Figure 5.

The levels of NET release regulate the conversion of NDGs to LDGs upon M. tuberculosis infection. NDGs were isolated from healthy controls, and either untreated or pretreated with TPEN (10 μM) or PMA (20 nM) for 30 min, followed by infection with M. tuberculosis (Mtb) for 2 h at the MOI of 5. (A) The release of NETs was detected by immunofluorescence staining. Nuclei were stained with DAPI (blue), and MPO (green) was detected with specific antibody. The dual-labeled immunofluorescence staining is shown as a merged figure at ×200. (B) The levels of cfDNA in the culture supernatant were determined by QuantiFluor dsDNA System, and results are expressed as mean ± SD of at least three independent experiments. (C) Neutrophils were washed three times and resuspended in 3 ml of sterile saline, and then added into 3 ml of freshly collected autologous whole blood. PBMCs in this mixture and a proportion of untreated autologous peripheral blood were immediately isolated by Ficoll density gradient centrifugation.

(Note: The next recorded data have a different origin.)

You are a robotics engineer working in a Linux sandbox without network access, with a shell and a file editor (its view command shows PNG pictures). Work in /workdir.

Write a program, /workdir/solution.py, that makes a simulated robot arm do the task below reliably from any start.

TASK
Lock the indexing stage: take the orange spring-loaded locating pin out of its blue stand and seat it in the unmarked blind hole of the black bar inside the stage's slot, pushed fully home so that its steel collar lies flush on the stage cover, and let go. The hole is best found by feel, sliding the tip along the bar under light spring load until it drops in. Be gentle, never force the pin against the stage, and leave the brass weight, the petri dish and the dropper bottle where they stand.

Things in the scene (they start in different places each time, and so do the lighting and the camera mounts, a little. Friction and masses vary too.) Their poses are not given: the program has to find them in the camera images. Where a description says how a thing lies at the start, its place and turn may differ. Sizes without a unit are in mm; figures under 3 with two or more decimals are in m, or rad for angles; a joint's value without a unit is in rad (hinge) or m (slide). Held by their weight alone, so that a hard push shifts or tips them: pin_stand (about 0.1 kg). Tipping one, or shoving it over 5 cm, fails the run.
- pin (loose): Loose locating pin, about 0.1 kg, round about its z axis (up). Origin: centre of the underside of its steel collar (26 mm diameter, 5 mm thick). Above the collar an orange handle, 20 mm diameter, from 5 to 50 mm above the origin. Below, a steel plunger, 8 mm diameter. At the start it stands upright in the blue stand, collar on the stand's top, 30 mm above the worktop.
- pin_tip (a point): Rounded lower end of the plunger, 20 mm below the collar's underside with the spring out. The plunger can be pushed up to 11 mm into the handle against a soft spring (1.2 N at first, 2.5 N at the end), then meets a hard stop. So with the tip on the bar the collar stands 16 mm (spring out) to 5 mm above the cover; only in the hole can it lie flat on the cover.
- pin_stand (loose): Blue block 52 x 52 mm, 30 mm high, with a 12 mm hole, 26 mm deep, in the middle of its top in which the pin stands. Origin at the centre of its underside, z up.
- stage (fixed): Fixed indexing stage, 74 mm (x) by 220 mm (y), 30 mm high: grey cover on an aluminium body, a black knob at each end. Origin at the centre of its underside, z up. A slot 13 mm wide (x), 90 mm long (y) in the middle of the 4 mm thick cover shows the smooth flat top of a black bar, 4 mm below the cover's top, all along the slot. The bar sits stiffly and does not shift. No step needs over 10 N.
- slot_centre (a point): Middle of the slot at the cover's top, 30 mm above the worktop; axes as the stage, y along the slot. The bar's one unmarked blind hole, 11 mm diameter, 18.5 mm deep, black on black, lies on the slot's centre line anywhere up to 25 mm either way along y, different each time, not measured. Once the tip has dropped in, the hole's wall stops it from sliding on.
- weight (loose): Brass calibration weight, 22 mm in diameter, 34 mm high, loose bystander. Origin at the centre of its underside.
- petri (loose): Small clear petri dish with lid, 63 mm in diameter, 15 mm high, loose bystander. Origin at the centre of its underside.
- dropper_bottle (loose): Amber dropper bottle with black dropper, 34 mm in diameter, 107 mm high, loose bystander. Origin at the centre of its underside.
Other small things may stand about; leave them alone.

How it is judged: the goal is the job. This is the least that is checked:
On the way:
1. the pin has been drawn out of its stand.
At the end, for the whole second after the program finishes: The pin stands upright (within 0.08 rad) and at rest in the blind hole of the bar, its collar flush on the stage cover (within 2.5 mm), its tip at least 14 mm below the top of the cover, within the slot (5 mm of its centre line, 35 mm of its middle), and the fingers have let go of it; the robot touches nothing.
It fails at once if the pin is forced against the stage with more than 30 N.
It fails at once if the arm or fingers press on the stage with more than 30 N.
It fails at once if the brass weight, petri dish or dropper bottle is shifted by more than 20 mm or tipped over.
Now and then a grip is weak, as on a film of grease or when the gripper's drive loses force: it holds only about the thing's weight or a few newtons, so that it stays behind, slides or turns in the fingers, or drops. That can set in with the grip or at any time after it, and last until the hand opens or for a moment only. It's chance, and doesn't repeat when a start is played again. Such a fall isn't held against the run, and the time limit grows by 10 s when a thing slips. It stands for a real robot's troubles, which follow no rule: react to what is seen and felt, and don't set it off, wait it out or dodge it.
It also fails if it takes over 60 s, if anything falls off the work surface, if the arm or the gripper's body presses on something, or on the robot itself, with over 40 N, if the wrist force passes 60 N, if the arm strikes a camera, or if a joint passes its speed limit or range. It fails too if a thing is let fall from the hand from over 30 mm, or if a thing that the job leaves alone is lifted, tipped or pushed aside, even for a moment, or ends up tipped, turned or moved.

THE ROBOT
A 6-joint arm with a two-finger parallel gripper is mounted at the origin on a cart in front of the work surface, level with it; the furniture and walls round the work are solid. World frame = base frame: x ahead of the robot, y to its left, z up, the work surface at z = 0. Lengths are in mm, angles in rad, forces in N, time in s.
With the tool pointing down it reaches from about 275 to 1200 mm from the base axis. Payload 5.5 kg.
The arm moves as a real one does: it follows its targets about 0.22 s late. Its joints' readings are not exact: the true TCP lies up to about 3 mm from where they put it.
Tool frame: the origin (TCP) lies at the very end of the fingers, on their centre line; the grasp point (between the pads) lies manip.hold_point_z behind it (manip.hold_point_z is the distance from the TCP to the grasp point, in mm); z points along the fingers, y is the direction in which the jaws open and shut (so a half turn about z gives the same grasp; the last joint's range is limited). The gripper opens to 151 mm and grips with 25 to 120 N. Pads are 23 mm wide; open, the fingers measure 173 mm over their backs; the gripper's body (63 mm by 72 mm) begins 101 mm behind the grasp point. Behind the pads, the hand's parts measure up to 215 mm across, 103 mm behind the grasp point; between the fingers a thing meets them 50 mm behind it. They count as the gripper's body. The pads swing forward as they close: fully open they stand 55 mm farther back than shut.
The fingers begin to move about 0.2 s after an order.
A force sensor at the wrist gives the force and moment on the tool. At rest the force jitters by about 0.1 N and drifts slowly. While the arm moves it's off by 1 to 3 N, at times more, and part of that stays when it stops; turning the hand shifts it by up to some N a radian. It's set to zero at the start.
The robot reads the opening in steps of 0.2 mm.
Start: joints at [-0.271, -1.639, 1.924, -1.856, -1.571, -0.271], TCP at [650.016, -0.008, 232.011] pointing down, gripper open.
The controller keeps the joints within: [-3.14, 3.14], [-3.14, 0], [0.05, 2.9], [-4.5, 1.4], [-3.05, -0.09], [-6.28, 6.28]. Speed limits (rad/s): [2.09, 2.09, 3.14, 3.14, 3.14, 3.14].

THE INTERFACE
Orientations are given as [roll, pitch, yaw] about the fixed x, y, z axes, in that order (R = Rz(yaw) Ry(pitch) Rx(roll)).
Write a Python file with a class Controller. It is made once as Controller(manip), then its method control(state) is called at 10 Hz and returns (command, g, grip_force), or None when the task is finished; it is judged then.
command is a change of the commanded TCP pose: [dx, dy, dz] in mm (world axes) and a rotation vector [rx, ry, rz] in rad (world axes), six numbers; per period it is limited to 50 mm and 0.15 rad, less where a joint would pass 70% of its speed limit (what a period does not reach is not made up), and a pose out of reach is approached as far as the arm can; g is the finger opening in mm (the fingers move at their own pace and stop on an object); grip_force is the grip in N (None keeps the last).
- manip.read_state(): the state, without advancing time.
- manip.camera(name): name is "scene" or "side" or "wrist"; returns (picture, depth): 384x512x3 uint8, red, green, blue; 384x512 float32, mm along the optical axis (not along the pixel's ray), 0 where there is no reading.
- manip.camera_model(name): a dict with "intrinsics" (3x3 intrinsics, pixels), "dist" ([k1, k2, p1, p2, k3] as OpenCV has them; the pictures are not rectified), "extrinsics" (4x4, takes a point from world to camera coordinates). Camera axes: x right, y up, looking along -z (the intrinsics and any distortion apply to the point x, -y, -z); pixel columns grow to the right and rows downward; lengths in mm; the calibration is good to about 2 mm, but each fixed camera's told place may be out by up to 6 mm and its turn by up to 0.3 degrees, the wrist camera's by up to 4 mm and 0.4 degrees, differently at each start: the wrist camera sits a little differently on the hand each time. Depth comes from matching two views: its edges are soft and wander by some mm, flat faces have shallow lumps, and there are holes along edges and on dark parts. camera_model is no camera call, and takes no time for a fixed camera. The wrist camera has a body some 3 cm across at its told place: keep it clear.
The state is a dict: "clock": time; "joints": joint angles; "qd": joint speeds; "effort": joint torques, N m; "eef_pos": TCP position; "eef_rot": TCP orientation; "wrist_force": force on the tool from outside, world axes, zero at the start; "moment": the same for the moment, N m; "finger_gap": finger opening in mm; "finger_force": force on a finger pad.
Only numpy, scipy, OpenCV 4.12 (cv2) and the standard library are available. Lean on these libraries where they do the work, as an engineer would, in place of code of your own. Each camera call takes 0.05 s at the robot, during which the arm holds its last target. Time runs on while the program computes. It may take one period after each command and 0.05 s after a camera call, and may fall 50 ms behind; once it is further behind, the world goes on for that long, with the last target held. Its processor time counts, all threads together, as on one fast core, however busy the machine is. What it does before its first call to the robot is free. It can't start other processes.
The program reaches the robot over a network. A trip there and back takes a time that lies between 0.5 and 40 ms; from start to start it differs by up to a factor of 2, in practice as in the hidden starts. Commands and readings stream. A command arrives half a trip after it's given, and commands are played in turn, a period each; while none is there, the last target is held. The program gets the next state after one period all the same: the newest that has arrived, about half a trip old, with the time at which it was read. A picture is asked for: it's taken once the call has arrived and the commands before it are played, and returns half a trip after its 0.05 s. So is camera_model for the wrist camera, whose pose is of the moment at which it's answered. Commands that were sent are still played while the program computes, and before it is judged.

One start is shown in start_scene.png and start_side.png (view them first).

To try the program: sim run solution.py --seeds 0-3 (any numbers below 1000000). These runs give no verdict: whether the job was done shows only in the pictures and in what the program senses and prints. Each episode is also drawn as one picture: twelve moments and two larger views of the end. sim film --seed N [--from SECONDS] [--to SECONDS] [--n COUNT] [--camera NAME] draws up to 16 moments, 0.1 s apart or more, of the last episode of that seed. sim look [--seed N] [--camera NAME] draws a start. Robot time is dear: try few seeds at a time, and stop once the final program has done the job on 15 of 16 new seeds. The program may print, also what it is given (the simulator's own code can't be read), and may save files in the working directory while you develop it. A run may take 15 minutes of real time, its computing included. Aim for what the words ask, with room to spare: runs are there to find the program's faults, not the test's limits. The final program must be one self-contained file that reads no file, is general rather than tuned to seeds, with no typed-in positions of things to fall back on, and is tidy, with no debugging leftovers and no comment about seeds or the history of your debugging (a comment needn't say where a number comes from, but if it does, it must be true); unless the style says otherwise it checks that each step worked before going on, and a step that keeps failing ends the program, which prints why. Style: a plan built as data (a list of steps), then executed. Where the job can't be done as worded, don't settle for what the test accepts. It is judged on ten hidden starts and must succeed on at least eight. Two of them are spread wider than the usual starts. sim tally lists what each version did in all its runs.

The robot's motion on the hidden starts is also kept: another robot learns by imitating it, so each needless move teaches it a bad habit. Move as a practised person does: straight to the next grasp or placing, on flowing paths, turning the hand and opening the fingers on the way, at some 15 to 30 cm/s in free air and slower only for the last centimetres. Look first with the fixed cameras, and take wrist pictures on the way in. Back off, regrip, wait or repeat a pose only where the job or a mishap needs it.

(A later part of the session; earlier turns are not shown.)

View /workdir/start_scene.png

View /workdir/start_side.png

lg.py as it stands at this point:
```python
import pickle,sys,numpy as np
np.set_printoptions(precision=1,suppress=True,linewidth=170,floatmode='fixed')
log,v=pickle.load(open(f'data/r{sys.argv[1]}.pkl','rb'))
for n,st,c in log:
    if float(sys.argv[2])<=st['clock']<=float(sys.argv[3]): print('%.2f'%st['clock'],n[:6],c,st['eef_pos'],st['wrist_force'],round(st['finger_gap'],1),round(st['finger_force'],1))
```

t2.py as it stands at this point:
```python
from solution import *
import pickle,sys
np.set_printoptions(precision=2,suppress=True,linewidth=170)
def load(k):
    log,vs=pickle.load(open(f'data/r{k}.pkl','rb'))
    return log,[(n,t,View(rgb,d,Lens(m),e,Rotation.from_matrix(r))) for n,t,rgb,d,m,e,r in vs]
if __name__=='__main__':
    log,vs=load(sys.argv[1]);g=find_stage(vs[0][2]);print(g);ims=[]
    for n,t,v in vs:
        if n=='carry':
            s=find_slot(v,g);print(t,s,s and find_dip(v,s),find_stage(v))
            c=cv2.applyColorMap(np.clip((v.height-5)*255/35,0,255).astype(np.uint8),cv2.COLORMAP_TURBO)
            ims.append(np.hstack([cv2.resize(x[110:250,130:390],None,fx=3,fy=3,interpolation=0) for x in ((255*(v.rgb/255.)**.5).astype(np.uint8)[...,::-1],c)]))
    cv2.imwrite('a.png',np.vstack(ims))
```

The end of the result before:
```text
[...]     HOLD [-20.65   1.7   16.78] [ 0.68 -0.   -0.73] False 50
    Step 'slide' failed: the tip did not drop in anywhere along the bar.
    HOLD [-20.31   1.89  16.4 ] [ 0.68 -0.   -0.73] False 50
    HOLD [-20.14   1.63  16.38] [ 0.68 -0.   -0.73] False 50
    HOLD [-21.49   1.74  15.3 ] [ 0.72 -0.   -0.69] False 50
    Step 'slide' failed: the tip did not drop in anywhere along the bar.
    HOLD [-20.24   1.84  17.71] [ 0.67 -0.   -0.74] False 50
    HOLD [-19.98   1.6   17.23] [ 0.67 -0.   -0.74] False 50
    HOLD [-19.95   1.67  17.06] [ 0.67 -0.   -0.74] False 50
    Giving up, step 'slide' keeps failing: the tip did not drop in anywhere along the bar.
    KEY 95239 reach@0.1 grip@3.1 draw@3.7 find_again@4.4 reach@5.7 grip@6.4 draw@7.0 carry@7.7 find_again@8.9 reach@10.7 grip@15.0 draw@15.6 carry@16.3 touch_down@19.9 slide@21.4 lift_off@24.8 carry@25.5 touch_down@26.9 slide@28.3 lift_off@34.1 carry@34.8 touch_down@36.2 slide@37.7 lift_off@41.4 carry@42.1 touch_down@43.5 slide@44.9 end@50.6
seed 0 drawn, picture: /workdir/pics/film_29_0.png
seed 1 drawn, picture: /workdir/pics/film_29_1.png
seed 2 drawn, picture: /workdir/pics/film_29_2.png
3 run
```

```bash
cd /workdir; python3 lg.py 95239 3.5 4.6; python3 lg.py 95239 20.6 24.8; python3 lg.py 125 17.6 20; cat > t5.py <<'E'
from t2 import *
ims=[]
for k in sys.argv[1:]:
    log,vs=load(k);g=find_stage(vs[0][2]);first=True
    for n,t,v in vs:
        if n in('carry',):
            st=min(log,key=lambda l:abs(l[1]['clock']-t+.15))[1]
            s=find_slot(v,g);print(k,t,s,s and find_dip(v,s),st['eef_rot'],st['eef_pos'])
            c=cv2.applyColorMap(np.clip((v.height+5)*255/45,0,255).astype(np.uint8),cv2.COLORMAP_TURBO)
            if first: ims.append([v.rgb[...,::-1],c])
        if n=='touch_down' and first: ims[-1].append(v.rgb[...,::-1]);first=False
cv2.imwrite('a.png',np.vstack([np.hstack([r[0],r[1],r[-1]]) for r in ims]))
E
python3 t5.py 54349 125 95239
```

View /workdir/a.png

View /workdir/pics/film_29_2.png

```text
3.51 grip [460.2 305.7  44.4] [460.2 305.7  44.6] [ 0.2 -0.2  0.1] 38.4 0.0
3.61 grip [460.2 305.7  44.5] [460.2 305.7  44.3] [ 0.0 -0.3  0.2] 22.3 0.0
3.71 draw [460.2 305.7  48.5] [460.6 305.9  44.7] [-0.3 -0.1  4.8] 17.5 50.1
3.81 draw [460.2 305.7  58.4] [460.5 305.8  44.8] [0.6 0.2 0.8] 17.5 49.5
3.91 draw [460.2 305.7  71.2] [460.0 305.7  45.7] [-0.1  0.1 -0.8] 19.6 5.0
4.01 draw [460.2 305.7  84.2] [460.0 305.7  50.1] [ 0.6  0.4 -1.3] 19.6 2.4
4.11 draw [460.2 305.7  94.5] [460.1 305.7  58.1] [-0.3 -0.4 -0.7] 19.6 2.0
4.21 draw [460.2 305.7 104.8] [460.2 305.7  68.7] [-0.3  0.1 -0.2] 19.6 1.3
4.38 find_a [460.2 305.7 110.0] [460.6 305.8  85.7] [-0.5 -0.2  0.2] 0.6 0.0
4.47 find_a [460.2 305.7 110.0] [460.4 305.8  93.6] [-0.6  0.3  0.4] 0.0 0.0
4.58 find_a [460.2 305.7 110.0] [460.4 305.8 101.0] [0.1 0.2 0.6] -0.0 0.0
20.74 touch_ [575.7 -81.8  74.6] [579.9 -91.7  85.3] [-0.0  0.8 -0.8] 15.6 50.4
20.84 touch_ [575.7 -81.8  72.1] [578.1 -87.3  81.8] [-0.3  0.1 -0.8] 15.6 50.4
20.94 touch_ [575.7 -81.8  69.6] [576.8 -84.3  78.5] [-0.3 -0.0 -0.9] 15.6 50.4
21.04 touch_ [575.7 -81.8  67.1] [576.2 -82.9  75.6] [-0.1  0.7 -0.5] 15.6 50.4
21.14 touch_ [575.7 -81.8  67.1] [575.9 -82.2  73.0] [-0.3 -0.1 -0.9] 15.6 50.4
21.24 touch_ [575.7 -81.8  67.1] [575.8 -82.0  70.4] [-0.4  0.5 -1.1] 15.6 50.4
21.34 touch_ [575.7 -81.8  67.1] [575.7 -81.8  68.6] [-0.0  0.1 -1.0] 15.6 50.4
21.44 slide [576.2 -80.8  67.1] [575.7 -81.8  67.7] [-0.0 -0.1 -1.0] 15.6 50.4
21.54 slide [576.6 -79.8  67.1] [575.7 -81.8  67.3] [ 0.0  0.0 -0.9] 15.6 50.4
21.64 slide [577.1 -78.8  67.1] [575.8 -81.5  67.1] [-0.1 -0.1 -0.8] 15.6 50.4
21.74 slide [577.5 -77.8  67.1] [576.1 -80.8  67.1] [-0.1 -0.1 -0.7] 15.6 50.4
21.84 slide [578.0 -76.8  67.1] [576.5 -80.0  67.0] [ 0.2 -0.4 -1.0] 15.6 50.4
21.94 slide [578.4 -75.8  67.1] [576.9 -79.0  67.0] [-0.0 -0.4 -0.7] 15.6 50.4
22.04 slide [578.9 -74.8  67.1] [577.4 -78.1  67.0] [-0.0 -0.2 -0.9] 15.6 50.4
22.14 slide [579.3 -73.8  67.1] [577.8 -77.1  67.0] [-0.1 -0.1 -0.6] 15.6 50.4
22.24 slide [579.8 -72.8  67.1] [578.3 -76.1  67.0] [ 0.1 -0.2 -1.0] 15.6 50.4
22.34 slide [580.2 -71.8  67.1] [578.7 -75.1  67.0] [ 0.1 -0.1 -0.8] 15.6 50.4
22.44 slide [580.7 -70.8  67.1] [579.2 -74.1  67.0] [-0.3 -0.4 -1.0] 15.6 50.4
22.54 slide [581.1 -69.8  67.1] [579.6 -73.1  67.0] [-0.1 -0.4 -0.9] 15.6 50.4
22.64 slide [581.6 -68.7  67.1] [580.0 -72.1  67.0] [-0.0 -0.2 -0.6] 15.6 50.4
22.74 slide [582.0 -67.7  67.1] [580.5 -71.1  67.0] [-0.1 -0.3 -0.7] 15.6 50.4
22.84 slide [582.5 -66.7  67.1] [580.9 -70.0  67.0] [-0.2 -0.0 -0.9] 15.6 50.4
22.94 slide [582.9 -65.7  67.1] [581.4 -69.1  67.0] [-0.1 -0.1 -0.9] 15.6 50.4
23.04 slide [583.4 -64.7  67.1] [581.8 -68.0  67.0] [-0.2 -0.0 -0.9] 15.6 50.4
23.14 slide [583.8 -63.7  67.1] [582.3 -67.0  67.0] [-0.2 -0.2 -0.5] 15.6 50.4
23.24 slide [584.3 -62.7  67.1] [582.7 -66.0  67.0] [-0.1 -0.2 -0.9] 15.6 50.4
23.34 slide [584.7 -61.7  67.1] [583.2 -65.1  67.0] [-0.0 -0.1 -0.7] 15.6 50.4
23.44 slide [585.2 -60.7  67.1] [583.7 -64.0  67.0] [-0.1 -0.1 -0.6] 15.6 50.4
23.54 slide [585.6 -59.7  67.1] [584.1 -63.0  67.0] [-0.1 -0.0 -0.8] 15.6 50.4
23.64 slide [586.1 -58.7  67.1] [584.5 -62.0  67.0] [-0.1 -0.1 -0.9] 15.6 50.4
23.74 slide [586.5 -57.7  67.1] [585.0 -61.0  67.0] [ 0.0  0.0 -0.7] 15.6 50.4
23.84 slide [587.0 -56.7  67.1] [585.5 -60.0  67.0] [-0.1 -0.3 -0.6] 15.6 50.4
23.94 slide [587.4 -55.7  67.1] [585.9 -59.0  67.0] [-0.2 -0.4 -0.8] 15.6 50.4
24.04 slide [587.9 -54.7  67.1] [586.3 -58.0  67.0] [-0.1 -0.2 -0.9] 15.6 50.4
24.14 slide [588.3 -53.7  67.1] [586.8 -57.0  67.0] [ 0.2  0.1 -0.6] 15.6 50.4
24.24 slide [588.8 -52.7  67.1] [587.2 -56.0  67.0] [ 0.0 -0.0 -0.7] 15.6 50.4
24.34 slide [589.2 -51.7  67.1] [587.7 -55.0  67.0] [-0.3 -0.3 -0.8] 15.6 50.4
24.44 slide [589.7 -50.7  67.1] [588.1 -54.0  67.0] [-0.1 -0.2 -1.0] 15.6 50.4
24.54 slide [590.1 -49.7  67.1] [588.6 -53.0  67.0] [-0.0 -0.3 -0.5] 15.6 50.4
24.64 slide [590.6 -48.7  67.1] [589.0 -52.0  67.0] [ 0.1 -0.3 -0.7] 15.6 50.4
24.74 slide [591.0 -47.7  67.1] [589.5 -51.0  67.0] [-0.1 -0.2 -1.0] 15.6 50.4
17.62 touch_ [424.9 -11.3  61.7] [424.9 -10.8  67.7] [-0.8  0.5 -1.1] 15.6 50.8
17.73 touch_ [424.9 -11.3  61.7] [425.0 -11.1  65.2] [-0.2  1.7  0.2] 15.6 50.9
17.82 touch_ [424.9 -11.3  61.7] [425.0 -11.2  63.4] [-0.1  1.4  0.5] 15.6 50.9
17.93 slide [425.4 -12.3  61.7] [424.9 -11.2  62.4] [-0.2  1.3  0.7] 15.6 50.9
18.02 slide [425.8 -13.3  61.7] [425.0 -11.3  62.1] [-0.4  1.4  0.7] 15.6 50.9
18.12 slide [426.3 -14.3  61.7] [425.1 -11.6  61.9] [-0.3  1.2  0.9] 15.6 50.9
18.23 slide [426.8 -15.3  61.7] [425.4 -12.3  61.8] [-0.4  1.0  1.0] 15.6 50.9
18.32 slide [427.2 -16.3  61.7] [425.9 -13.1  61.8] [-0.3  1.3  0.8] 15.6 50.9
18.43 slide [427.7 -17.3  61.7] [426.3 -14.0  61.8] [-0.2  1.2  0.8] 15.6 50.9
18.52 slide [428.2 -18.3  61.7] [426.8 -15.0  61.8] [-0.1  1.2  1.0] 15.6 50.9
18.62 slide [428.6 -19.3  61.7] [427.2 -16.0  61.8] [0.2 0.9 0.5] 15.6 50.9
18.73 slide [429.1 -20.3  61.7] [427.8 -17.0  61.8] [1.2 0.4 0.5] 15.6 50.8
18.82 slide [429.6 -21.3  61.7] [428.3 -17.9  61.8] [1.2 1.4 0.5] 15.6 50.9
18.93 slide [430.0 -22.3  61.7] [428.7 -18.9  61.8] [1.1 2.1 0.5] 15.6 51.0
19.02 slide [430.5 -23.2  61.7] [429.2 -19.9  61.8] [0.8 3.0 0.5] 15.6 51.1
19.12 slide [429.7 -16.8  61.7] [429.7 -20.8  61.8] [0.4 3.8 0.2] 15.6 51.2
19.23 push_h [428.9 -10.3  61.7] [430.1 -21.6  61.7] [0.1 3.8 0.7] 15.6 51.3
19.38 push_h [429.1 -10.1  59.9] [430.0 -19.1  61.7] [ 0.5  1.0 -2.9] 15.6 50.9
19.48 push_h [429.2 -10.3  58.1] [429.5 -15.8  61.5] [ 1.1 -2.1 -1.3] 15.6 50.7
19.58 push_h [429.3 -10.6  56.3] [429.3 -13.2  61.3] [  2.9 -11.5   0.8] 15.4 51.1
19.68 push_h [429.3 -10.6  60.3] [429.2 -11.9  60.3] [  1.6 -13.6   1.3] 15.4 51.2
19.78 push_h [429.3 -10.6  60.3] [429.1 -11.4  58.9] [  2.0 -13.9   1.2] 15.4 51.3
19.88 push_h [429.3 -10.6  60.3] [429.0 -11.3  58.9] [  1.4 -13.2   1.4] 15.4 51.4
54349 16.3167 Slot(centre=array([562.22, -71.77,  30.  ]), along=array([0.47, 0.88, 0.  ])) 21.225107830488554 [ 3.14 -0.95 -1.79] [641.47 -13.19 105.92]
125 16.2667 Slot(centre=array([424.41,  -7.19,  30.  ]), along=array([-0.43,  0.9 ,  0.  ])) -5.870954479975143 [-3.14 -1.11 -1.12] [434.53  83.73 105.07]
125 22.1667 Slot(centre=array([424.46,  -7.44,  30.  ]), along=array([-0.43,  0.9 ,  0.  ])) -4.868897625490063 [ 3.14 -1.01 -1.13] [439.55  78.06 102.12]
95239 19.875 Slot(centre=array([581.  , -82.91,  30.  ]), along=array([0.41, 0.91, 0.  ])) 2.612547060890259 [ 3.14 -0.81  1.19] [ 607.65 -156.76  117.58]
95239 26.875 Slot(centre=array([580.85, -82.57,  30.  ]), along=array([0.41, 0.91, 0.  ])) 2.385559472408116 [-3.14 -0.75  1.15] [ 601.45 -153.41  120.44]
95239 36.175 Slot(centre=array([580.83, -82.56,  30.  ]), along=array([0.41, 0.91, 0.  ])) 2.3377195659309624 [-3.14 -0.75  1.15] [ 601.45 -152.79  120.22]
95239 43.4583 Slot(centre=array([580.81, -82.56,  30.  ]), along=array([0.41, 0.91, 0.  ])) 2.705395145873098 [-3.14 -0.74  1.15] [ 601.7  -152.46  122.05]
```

LDGs in these PBMCs were identified as CD14^low CD15⁺ cells and counted by FCM. The number of LDGs in these mixtures was calculated by subtracting the number of LDGs in the untreated blood with LDGs in the mixture. The results are expressed as mean ± SD of at least three independent experiments, and the statistical significance was determined by one-way ANOVA followed by post hoc test (*p < 0.05).